HThe sunglasses remained on. Joe Biden was walking on the White House’s south balcony in Washington. It was hot and humid. He reached for his trademark aviator sunglasses, but decided not to remove them. Perhaps this was because he felt happy after reading the record-setting jobs report.
“Today there are more people working in America than before the pandemic began,” Biden said. “In fact, there are more people working in America than at any point in American history.” The U.S. economy added 528,000 new jobs in July, according to data released Friday by the Bureau of Labor Statistics, bringing the unemployment rate to 3.5%, the lowest in five decades.
Market expectations were blown away by the employment numbers which showed the nation has fully recovered the lost jobs from the pandemic. “It puts to an end any notion that the economy is currently in a recession,” says Justin Wolfers, a professor of economics and public policy at the University of Michigan. “It’s unabashedly, directly, in every way you look at it, news suggesting the economy is growing robustly, that people are getting jobs.

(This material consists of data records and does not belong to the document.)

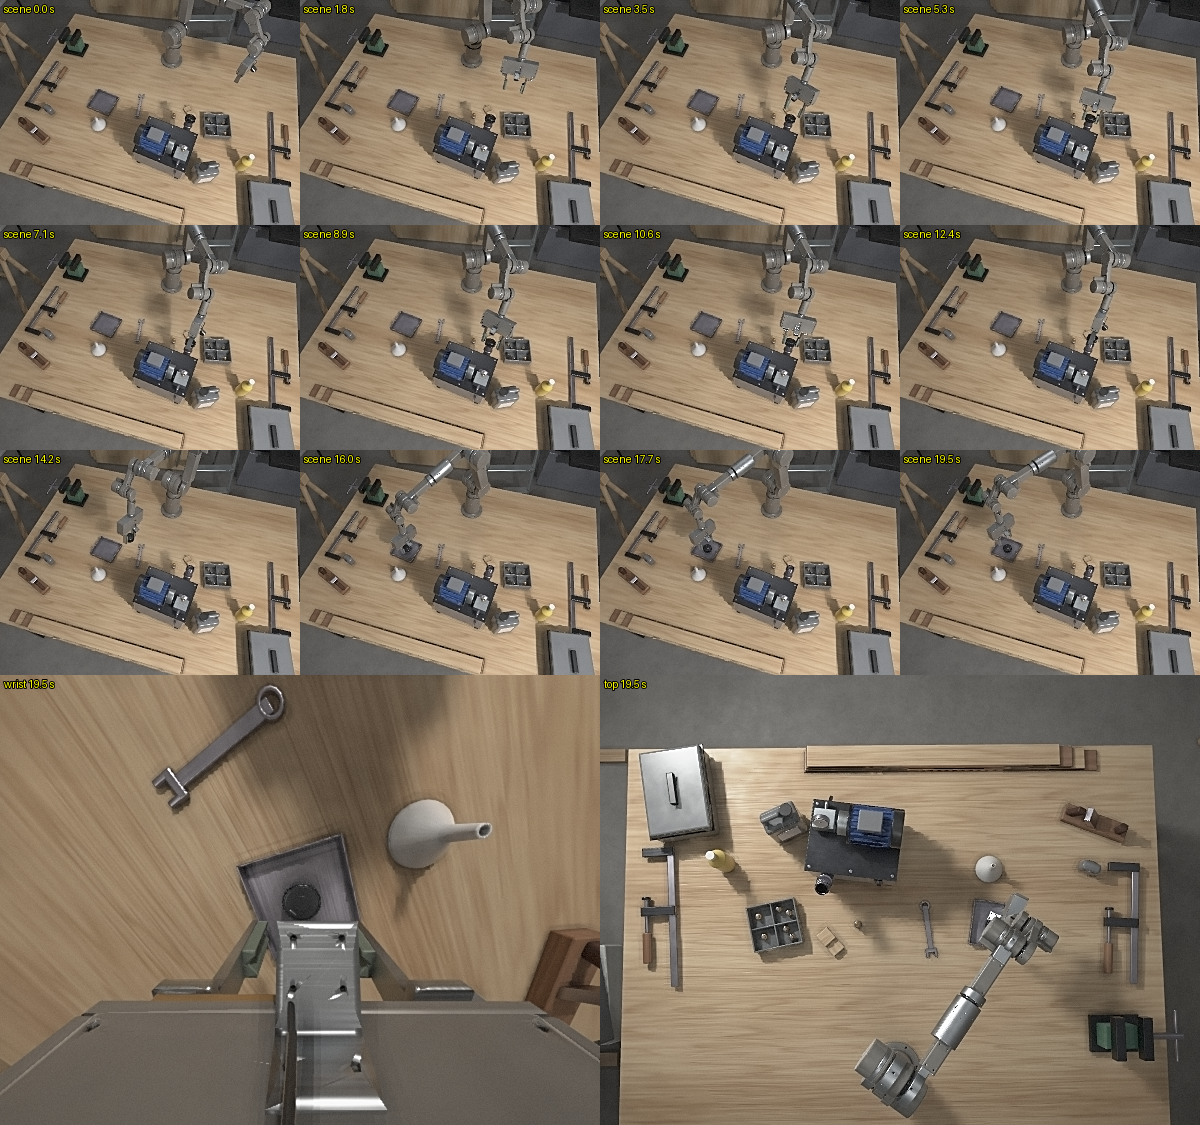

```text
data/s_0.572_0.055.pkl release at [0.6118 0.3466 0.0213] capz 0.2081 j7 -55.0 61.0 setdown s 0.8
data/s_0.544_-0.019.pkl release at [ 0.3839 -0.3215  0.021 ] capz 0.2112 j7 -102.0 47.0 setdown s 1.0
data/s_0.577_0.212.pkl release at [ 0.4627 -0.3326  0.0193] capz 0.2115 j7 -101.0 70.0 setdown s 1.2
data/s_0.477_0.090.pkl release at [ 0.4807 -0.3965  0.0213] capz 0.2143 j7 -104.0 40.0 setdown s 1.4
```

The labor market not only is healing, but has fully healed.”
These positive economic developments come at a time where gas prices have been slowly declining since June. Biden plans to sign new legislation next Wednesday to boost U.S. computer chip manufacturing.
After months of devastating headlines about soaring inflation, the fallout of the Russian invasion of Ukraine and his dreadful approval numbers, this week brought other developments suggesting Biden’s political future may be looking brighter. Kansas voters resoundingly rejected an anti-abortion amendment to change the state constitution, an early sign that the Supreme Court’s decision to overturn Roe v. Wade may motivate more voters to support Democrats in the midterm elections this fall. Biden has encouraged the historic expansion of the alliance by Finland and Sweden, which is on the verge of joining the North Atlantic Treating Organization. And even Republicans expressed approval of the announcement that the CIA had successfully killed Al Qaeda’s leader Ayman al-Zawahiri, one of the planners of the Sept. 11, 2001, attacks.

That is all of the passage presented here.